В синеве росистого утра мчались они, взлетая на пологие холмы по наезженной дороге, по которой века назад брели толпы богомольцев, исступленно веруя в силу святых мощен, мчались мимо Александровской слободы — пристанища Ивана Грозного, где в царских хоромах от рокового удара посохом истекал кровью любимый сын царя; мимо дышащего вольной голубизной Плещеева озера, по которому, испуская белые клубочки пушечных выстрелов, шел под парусами ботик Петра Великого, и, наконец, вынеслись к другому озеру — к озеру Неро, над которым, отражаясь в синеве вод, парил белокаменный с золотыми и серебристыми куполами великий Ростовский Кремль.

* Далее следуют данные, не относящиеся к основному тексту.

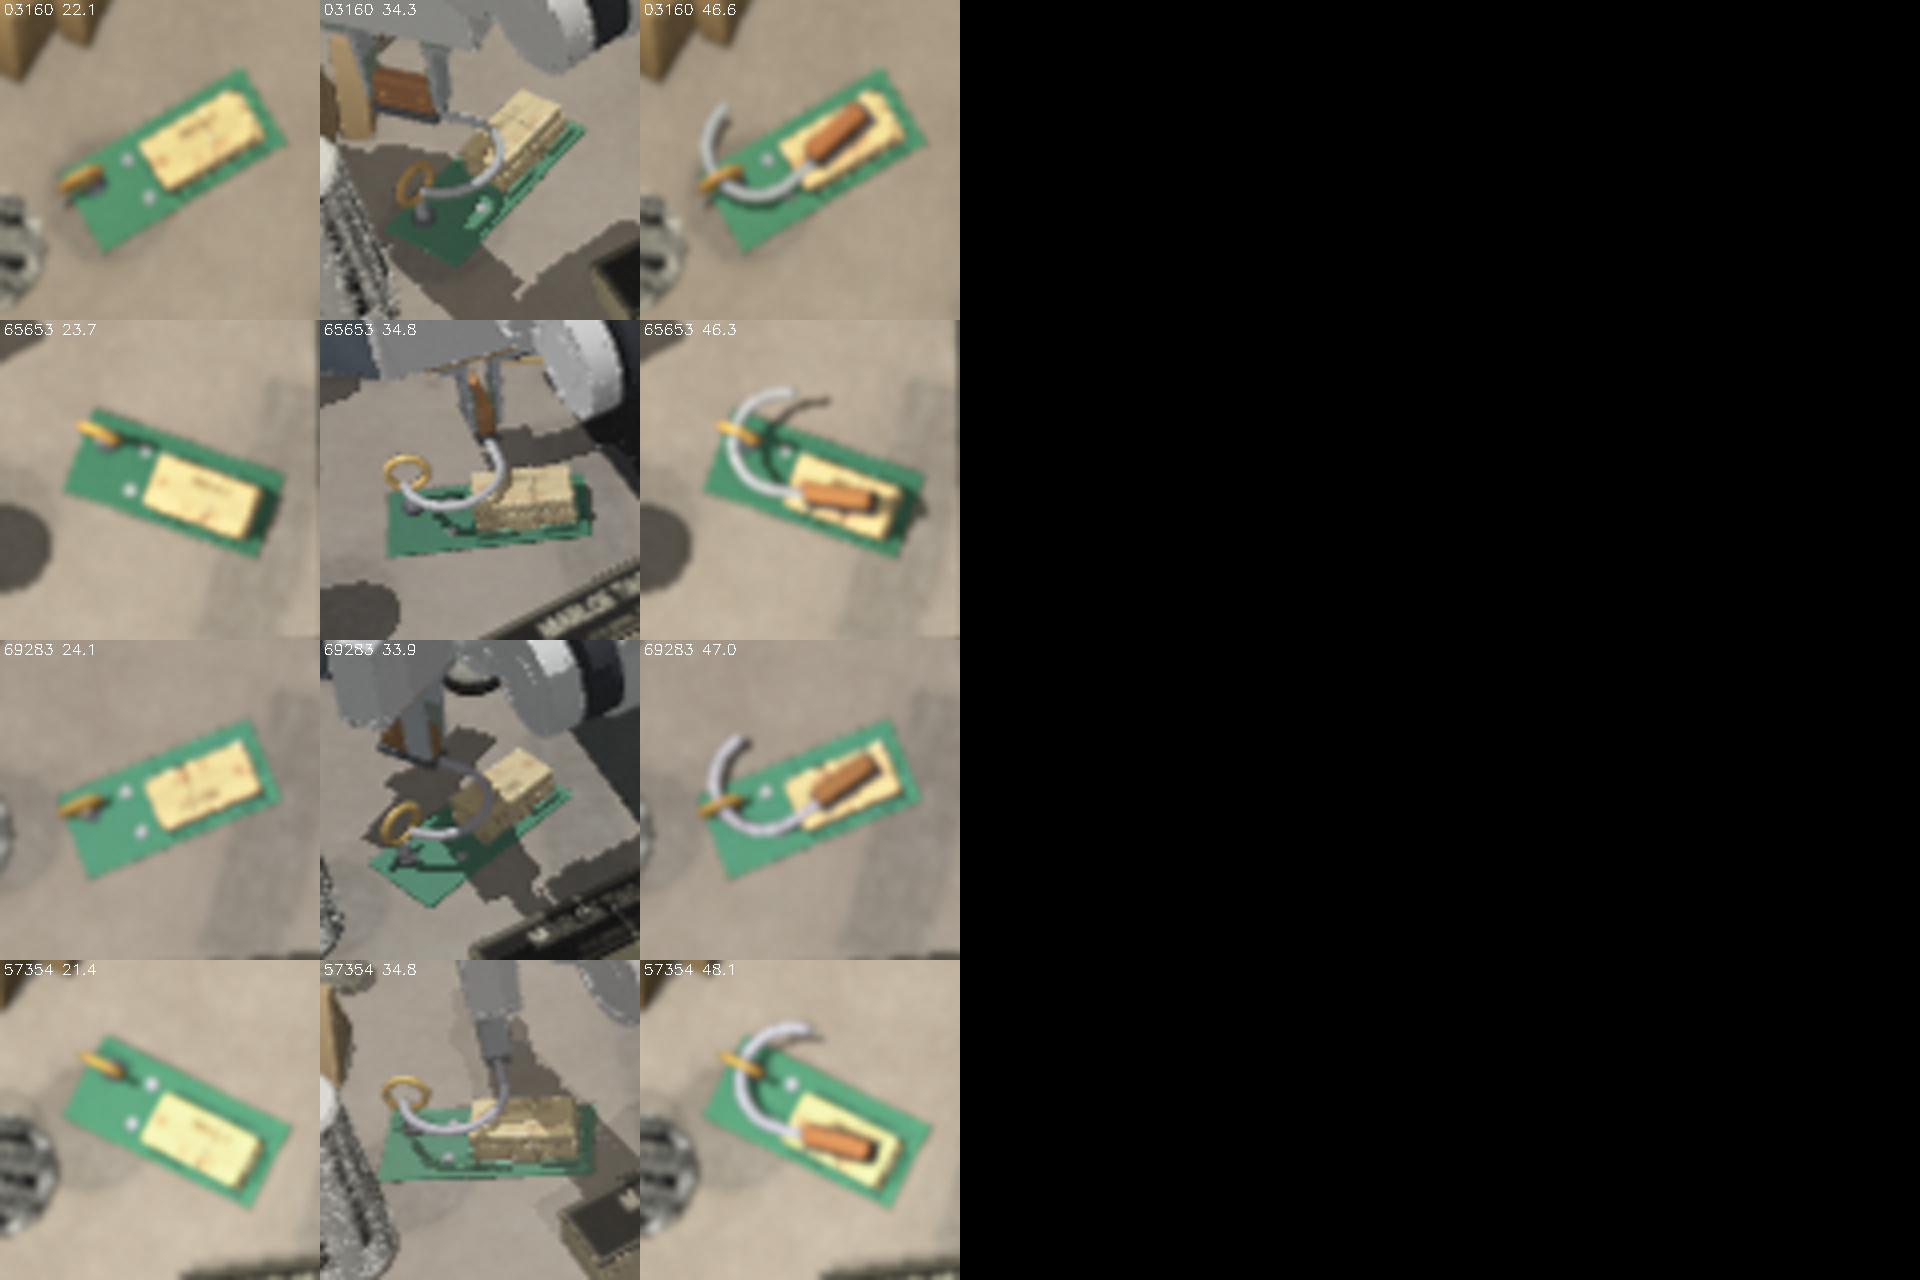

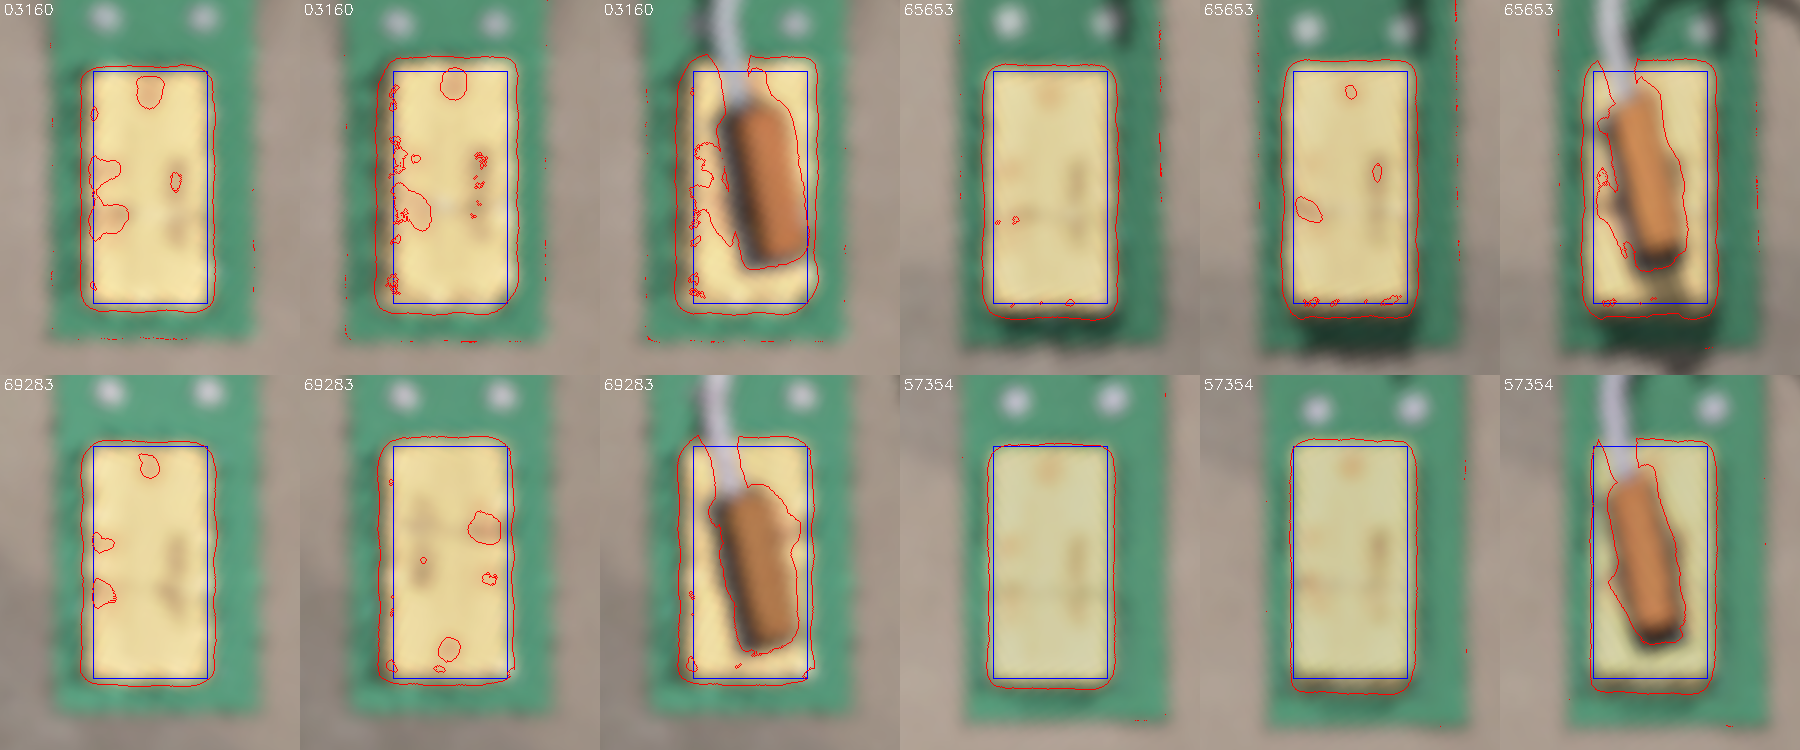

Он вспомнил, как они бродили по тесному двору Кремля, как стояли на площади перед белокаменной громадой Успенского собора, подпирающего голубизну неба пятью шлемовидными куполами, как любовались церковью Одигитрии, со стен которой лучилась розовая печаль орнамента; как ходили они по гулким хоромам митрополита средь древних икон, на них в позолоте и пурпурных красках запечатлелись духовные усилия неизвестных иконописцев. Они вышли на берег озера Неро, взявшись за руки, долго стояли у самой воды и смотрели вдаль, задыхаясь от тугого ветра, голубизны и солнца; потом они пошли по дороге к Спасско-Яковлевскому монастырю, и Лобова неожиданно охватило желание поехать далеко-далеко, где жизнь целиком бы воплотилась в работу. И он стал говорить Лиге о дальних дорогах, о Севере, о котором в детстве прочитал много книг, и она соглашалась с его головокружительными планами. Именно там, в Ростове Великом, они решили после института поехать на Север.
Солнце коснулось вершины самой высокой сопки, и голубая тень снова надвинулась на поселок.
Лобов, засучив рукава, широкими, размашистыми движениями водил по полу палкой, на конце которой была намотана влажная тряпка. Ирина в джинсах и белой майке вышла из-за перегородки.
— Ну а я что буду делать? — спрашивает она.
— Руководи.
— Между прочим, мыть пол — это женская работа.
— Между прочим, мыть пол — совершенно мужская работа.
В гостиницу вошли Стелла и Николай, веселые, порозовевшие от ходьбы.
— Ба, у вас тут уже порядок! — воскликнул Николай.
— Ждем гостей, — пояснил Лобов.
Вошел Левитин с портфелем, в котором весело позванивало, а вскоре появились довольные баянисты: они раздобыли угощение — яйца, огурцы, кур.
Веселые поварихи из пионерского лагеря — Света и Элла — не заставили себя долго ждать. Знакомились со всеми, подавая горячие ручки, отвечали на вопросы ангельскими голосами.
Сели за стол, уставленный в тон празднично желтеющим выскобленным доскам бутылками коньяка с золотистыми этикетками. Левитин провозгласил витиеватый тост за здоровье поварих, и те зарозовели стыдливо и благодарно. Рюмки наполняли часто, тостов было много: пили за хорошую погоду, пили за здоровье, за жизнь на других планетах, за любовь.
Шумели, спорили безалаберно, подшучивали друг над другом, и гостьи, освоившись, стали заразительно хохотать; круглые лица их раскраснелись, как у горячей печи, глаза лучились преданной добротой, как у истосковавшихся по веселым компаниям людей. Потом они стали просить, чтобы сыграли их любимую песню, и когда Володя-маленький растянул меха баяна, они дружно с чувством подхватили:
Потом отодвинули стол в сторону, и начались танцы. Свете приглянулся Володя-маленький, она приглашала только его, что-то шептала ему на ухо и смеялась до слез. Выбор Эллы пал на Левитина.
— Вы верите в любовь с первого взгляда? — хлопая длинными ресницами, спрашивала она.
— Что вы! Я в первый взгляд вообще не верю…
Веселье было в полном разгаре, когда Ирина предложила Лобову пойти погулять.
Они вышли за поселок и вскоре подошли к небольшому ручью, заросшему осокой и тальником. Синяя вода бежала по скользким зеленым камням, старалась наклонить осоку, но та, шелестя, противостояла течению, рассекая воду лезвиями стеблей.
— Смотри не намочи ноги, — прошептала предостерегающе Ирина, неожиданно перейдя на ты, когда Лобов наступил на скользкий камень.